Animal communication is any behaviour on the part of one animal that has an effect on the current or future behavior of another animal. Of course, human communication can be subsumed as a highly developed form of animal communication. The study of animal communication, called zoosemiotics' (distinguishable from anthroposemiotics, the study of human communication) has played an important part in the development of ethology, sociobiology, and the study of animal cognition. This is quite evident as humans are able to communicate with animals, especially dolphins and other animals used in circuses. However, these animals have to learn a special means of communication. Animal communication, and indeed the understanding of the animal world in general, is a rapidly growing field, and even in the 21st century so far, many prior understandings related to diverse fields such as personal symbolic name use, animal emotions, animal culture and learning, and even sexual conduct, long thought to be well understood, have been revolutionized.

Plants and fungi

Among plants, communication is observed within the plant organism, i.e. within plant cells and between plant cells, between plants of the same or related species, and between plants and non-plant organisms, especially in the rootzone. Plant roots communicate in parallel with rhizobia bacteria, with fungi and with insects in the soil. This parallel sign-mediated interactions which are governed by syntactic, pragmatic and semantic rules are possible because of the decentralized "nervous system" of plants. The original meaning of the word "neuron" in Greek is "vegetable fiber" and as recent research shows, most of the intraorganismic plant communication processes are neuronal-like.[9] Plants also communicate via volatiles in the case of herbivory attack behavior to warn neighboring plants.

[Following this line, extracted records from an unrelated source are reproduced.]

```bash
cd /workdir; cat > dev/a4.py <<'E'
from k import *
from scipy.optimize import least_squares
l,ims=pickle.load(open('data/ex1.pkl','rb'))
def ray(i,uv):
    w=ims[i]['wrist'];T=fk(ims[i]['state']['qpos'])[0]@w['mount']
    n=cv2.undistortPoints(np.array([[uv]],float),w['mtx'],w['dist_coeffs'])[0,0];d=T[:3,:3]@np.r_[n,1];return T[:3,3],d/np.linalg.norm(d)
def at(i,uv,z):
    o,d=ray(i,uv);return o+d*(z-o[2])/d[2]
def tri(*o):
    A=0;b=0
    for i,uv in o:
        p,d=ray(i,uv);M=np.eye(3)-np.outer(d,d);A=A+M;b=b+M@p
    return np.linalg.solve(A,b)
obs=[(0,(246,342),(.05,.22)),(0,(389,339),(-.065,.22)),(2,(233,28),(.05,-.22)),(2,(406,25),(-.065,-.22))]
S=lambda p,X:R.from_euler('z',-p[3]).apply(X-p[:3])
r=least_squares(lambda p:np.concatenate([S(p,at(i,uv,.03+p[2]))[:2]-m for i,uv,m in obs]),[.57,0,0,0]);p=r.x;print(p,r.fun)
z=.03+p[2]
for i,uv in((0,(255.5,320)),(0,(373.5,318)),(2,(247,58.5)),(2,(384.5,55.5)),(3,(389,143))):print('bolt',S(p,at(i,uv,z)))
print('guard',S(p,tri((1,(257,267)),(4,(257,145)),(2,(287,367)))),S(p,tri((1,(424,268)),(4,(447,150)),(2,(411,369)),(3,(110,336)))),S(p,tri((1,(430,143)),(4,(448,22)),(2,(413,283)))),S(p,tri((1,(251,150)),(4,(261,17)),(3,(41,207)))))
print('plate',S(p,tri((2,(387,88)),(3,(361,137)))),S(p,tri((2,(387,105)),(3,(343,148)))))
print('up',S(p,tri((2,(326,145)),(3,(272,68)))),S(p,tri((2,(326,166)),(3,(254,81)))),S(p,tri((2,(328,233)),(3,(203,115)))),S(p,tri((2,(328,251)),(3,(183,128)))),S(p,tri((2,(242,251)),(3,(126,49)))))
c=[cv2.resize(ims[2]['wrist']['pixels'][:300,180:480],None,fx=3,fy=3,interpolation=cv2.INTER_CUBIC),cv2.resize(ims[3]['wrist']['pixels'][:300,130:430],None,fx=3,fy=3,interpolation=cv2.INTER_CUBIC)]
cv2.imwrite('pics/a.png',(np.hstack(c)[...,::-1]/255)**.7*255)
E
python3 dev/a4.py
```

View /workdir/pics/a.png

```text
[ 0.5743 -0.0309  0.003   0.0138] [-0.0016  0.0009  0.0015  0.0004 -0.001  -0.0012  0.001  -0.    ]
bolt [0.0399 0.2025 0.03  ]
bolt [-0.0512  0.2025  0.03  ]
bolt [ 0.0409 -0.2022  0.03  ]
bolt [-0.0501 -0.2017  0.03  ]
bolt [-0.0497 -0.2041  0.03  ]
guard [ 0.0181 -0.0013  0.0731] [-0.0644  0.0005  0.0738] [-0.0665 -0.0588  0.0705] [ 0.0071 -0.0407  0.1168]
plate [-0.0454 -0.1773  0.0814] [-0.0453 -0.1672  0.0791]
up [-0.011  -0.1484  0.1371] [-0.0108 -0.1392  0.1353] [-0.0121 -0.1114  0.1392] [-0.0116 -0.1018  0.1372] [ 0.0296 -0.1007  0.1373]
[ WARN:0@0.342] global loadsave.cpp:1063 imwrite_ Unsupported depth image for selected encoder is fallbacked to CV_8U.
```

In parallel they produce other volatiles which attract parasites which attack these herbivores. In Stress situations plants can overwrite the genetic code they inherited from their parents and revert to that of their grand- or great-grandparents.[10]

Fungi communicate to coordinate and organize their own growth and development such as the formation of mycelia and fruiting bodies. Additionally fungi communicate with same and related species as well as with nonfungal organisms in a great variety of symbiotic interactions, especially with bacteria, unicellular eukaryotes, plants and insects. The used semiochemicals are of biotic origin and they trigger the fungal organism to react in a specific manner, in difference while to even the same chemical molecules are not being a part of biotic messages doesn’t trigger to react the fungal organism. It means, fungal organisms are competent to identify the difference of the same molecules being part of biotic messages or lack of these features. So far five different primary signalling molecules are known that serve to coordinate very different behavioral patterns such as filamentation, mating, growth, pathogenicity. Behavioral coordination and the production of such substances can only be achieved through interpretation processes: self or non-self, abiotic indicator, biotic message from similar, related, or non-related species, or even “noise”, i.e., similar molecules without biotic content-[11]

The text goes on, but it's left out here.